I looked up the flower in my book of Hokkaido wildflowers. It’s called Ezo-kanzo, or Nikkokisuge when it is part of a flower arrangement for tea ceremony. I realized that it was the same flower we had seen covering an entire hillside on Rebun island several years previously.
See all those yellow bits? |
In June this year, I said goodbye to my garden as we headed to the US for two months of home assignment. One evening at a friend’s house, while touring his garden, I saw familiar looking leaves and seed-pods. I turned to Keith. “Those look like…”
“Those are Daylilies,” our friend explained.

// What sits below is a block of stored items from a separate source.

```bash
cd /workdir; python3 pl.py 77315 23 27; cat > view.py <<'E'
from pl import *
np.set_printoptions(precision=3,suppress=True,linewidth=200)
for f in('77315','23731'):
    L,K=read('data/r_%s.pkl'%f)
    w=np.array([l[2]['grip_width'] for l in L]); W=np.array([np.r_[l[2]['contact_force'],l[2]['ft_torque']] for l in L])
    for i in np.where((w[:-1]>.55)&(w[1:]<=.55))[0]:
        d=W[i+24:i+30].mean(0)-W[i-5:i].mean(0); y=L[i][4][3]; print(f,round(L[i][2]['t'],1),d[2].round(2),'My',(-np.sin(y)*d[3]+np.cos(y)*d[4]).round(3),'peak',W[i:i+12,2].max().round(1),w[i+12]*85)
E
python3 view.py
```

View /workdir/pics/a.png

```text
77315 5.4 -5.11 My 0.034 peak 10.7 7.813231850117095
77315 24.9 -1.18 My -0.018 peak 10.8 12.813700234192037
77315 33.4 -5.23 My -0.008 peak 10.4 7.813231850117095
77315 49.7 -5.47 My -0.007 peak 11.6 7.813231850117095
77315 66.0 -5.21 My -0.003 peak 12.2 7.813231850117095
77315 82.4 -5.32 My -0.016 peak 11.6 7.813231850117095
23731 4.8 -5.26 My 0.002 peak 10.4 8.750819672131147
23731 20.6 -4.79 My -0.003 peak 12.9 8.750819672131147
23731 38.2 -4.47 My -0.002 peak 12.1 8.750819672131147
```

“Daylilies,” I repeated. “Because they bloom only for a day, and then the next bud blooms?”
“Exactly,” he confirmed.
It turns out I had seen Nikkokisuge flowers, which I now know to call Daylilies, before I ever went to Japan. I went to Boston, and found them blooming by roadsides in the suburbs. Then I went to North Dakota, and found them in the garden of almost every house, including the house where Keith grew up. They thrive even with winters colder than Sapporo’s, it seems, and they come in colors other than the orange-yellow variety native to Hokkaido.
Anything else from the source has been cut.